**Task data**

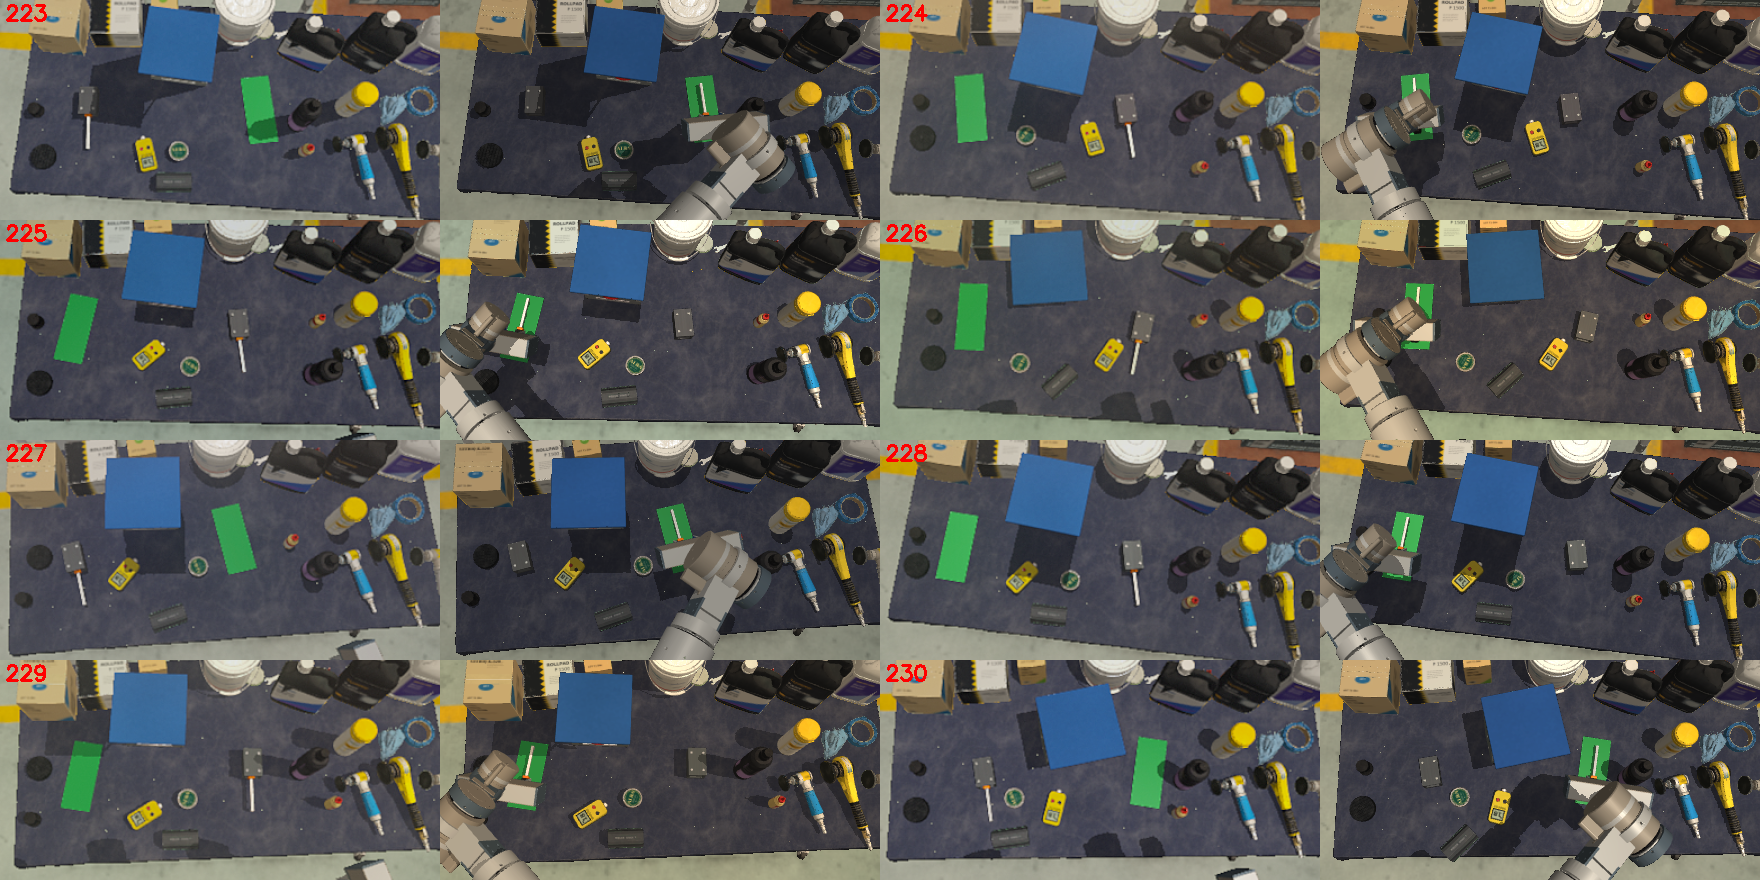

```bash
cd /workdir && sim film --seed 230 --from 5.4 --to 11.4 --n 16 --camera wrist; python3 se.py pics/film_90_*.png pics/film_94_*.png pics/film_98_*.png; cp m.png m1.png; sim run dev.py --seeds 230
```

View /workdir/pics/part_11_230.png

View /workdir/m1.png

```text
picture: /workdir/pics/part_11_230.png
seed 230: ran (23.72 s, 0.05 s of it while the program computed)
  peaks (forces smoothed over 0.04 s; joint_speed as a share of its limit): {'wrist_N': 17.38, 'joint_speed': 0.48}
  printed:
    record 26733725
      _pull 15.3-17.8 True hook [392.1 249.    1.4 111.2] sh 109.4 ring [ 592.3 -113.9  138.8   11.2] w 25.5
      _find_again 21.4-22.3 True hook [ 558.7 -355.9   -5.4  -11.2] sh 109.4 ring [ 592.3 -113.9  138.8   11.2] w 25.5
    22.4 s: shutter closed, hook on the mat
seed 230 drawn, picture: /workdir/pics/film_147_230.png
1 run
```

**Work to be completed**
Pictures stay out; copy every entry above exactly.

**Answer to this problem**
```bash
cd /workdir && sim film --seed 230 --from 5.4 --to 11.4 --n 16 --camera wrist; python3 se.py pics/film_90_*.png pics/film_94_*.png pics/film_98_*.png; cp m.png m1.png; sim run dev.py --seeds 230
```

View /workdir/pics/part_11_230.png

View /workdir/m1.png

```text
picture: /workdir/pics/part_11_230.png
seed 230: ran (23.72 s, 0.05 s of it while the program computed)
  peaks (forces smoothed over 0.04 s; joint_speed as a share of its limit): {'wrist_N': 17.38, 'joint_speed': 0.48}
  printed:
    record 26733725
      _pull 15.3-17.8 True hook [392.1 249.    1.4 111.2] sh 109.4 ring [ 592.3 -113.9  138.8   11.2] w 25.5
      _find_again 21.4-22.3 True hook [ 558.7 -355.9   -5.4  -11.2] sh 109.4 ring [ 592.3 -113.9  138.8   11.2] w 25.5
    22.4 s: shutter closed, hook on the mat
seed 230 drawn, picture: /workdir/pics/film_147_230.png
1 run
```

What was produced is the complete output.